The War of Art is my 3rd favorite Nu-Metal album. But I can only think of three Nu-Metal albums so The War of Art is also my least favorite Nu-Metal album.
This is definitely a top 5 nu metal album. Side note: Rick Rubin produced this and was released on American Recordings one week before SOAD’s Toxicity.
My fav. nu metal album of all-time is Five Pointe O – Untitled. 16 years later I am still mesmerized by it. Nothingface’s Violence is right up there too.
Violence all the way. I still listen to it after all these years. Not sure if that’s embarrassing or amazing.
Violence and their previous one, An Audio Guide…are great albums, regardless of genre.
Thank you for the Five Pointe O advice. It’s a great one, as if Faith No More built a career on “Smaller and Smaller” and “Malpractice”. Really love that creepy keyboard sound.
Killer album. Saw them at Ozzfest 2001. It’s the only time that I ever remember seeing several broken shoes after a pit.
This sounds fun! For me, I would choose ill nino’s confession or Mudvayne’s the end of all things to come.
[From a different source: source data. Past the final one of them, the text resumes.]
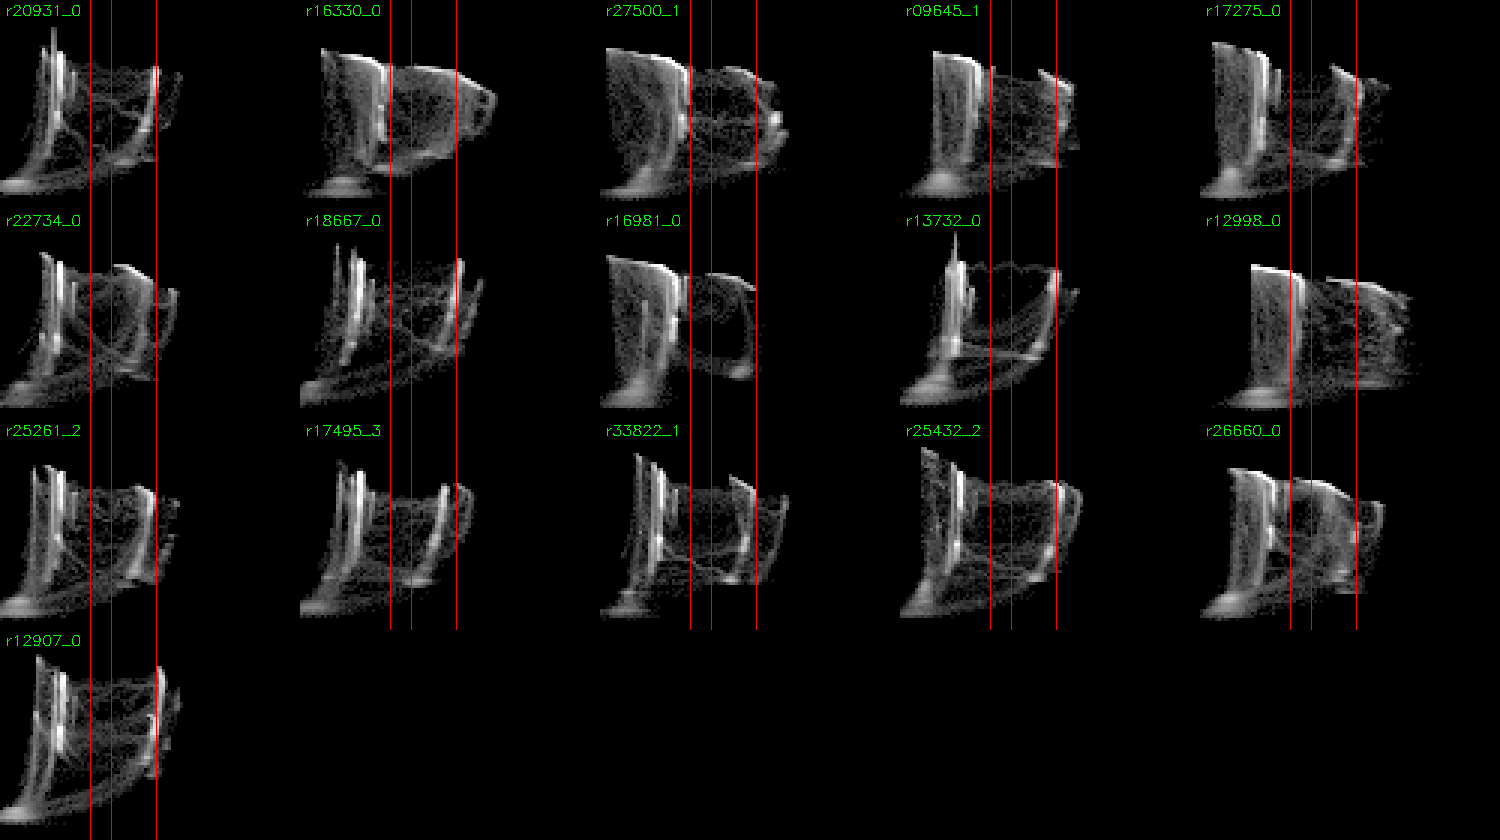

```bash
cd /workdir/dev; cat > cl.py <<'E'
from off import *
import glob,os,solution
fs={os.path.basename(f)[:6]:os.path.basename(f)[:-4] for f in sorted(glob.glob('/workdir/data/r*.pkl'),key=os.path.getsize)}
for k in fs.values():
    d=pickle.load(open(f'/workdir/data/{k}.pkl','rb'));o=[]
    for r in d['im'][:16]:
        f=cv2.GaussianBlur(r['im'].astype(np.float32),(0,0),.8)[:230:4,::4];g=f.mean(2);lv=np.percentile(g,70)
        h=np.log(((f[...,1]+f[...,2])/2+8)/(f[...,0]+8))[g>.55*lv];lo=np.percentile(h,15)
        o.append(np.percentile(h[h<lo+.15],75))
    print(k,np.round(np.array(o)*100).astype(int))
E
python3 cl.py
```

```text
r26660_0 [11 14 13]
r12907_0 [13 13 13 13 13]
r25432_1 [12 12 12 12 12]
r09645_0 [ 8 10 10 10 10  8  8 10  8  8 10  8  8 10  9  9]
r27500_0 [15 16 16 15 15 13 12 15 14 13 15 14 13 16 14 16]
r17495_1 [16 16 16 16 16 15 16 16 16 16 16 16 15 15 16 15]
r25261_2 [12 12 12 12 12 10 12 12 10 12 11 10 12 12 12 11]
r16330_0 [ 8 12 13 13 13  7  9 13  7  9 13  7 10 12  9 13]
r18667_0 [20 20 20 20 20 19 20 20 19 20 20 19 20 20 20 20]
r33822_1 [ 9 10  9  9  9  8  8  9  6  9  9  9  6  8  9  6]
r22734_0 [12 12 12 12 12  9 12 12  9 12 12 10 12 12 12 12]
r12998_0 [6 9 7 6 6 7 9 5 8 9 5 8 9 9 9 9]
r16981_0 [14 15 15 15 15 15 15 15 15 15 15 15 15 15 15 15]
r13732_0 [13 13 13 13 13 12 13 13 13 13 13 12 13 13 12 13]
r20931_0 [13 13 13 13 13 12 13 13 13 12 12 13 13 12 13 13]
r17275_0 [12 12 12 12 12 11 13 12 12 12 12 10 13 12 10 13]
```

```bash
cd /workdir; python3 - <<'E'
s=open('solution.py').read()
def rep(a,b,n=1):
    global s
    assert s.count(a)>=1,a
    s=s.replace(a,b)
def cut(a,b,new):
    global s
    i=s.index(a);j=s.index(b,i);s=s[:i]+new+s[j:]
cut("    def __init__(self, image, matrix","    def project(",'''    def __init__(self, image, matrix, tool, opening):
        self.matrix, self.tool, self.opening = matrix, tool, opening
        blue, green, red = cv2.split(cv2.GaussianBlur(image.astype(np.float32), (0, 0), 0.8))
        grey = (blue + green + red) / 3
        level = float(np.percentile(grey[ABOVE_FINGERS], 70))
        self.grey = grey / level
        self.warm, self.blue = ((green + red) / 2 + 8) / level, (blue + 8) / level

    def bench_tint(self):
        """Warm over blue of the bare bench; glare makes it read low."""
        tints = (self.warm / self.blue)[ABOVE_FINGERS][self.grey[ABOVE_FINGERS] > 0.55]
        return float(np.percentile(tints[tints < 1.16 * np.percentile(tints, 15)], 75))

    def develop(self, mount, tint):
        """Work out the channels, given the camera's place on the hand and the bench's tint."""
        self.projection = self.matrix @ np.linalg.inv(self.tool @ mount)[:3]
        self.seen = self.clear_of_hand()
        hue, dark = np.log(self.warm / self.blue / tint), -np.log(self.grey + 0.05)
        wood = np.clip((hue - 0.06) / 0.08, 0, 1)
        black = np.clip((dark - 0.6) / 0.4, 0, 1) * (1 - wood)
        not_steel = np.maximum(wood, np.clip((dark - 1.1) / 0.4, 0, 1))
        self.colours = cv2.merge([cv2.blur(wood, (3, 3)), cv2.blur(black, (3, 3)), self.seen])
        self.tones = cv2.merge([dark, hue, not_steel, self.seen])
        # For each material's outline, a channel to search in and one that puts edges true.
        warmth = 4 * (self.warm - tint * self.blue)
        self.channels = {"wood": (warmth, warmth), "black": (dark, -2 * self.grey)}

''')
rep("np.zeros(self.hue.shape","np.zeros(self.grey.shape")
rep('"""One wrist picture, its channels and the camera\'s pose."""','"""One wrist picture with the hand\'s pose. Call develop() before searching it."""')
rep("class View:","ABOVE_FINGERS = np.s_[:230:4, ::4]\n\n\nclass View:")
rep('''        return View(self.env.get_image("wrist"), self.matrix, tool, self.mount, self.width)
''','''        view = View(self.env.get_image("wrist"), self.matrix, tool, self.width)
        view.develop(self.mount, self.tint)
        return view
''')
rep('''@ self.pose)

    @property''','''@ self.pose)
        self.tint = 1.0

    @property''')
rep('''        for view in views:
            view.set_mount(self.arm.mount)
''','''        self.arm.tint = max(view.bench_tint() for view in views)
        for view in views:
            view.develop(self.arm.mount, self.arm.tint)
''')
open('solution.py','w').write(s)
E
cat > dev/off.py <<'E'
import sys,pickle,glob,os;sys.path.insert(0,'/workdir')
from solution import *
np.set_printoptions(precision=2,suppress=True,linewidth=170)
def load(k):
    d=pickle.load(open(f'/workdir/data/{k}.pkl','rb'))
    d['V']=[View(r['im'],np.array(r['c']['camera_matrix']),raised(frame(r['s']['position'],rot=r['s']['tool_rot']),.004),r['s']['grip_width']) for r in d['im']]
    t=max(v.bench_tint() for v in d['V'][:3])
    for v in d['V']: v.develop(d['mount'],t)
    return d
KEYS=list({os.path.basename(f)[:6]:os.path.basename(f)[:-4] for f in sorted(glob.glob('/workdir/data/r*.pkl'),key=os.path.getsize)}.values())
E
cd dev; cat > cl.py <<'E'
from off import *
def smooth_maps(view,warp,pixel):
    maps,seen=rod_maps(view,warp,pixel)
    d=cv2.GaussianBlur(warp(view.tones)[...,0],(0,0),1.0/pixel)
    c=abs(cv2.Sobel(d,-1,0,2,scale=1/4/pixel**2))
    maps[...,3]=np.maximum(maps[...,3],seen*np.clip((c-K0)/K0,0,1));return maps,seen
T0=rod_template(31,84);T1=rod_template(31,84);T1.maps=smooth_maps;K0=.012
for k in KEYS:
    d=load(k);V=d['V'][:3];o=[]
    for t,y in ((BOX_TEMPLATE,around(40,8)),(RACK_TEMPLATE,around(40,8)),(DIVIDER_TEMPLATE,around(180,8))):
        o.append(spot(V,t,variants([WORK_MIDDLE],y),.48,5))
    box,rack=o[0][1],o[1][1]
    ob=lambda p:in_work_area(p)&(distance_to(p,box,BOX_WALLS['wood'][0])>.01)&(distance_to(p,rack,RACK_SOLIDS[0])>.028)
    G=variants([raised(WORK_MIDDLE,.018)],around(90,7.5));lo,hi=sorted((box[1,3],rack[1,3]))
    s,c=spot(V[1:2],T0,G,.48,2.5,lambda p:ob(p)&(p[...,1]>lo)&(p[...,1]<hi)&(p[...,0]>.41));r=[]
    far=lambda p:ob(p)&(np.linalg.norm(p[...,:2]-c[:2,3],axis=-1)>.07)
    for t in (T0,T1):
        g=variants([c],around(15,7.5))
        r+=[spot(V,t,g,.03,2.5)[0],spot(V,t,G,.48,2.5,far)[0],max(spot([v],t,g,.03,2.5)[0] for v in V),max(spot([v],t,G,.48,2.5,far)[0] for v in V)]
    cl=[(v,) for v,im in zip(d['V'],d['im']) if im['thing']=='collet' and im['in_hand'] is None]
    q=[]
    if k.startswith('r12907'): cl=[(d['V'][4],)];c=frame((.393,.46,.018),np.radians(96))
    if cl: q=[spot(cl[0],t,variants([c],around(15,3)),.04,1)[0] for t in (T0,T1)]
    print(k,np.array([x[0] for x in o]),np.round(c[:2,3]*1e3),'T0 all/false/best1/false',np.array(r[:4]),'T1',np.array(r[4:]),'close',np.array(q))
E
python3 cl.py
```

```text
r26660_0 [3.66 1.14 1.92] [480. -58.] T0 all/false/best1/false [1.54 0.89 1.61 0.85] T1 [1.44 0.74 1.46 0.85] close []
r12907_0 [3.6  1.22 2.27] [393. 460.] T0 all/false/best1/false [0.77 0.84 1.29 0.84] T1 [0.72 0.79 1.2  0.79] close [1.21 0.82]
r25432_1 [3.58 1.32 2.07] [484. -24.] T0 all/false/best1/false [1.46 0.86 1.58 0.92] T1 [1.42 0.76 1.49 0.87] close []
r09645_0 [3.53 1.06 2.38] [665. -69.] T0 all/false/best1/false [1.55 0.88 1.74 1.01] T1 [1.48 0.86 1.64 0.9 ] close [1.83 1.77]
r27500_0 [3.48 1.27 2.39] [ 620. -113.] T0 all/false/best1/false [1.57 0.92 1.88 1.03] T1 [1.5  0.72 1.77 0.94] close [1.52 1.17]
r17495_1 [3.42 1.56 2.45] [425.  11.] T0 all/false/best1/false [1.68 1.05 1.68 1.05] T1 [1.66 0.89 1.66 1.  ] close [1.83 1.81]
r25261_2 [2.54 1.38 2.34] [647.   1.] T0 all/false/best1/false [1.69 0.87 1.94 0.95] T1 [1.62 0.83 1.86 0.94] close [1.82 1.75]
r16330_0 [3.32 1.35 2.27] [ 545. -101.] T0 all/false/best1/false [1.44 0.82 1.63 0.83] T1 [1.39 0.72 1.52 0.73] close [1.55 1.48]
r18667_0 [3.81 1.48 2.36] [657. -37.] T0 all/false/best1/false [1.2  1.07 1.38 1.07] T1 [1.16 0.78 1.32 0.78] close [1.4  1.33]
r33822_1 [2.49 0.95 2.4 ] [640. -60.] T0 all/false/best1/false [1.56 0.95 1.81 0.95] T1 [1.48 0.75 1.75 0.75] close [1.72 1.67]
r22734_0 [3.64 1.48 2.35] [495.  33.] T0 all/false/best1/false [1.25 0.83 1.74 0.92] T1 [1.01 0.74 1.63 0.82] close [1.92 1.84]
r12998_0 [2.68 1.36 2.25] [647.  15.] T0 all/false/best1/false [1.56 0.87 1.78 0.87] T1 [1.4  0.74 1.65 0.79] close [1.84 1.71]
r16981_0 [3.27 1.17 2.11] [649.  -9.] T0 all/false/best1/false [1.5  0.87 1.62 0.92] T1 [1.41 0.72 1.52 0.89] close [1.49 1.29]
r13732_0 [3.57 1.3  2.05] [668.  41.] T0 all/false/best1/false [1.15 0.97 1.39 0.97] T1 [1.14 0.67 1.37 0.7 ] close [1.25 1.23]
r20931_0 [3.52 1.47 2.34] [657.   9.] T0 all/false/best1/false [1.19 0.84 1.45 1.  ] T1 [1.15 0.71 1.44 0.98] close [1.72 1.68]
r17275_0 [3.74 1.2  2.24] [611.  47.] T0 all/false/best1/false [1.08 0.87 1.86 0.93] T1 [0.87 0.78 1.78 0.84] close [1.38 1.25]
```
Thank you for the Five Pointe O advice. It’s a great one, as if Faith No More built a career on “Smaller and Smaller” and “Malpractice”. Really love that creepy keyboard sound.
Spineshank’s Height of Callousness was a big favorite of mine. I had to think back on this era and remember what my favorites of this time were. Crossbreed’s Synthetic Division was another guilty pleasure. I wouldn’t classify either of these as “Greatest Nu-Metal of all Time ” though.
I always thought nu metal started with the popularity of Korn and Limp Bizkit and their ilk, with the introduction of rapped and clean vocals plus optional use of turntables. I guess I can hear a little bit of an echo of that in AHC, but mostly it sounds like a poor man’s Vision of Disorder to me. I suppose this sort of crossover groove metal also morphed into a nu metal branch. Tbh I’m glad I discovered Converge and the Hydra Head bands before this stuff took off. But then I listened to RATM and Downset before then, so I’m definitely not one to judge either.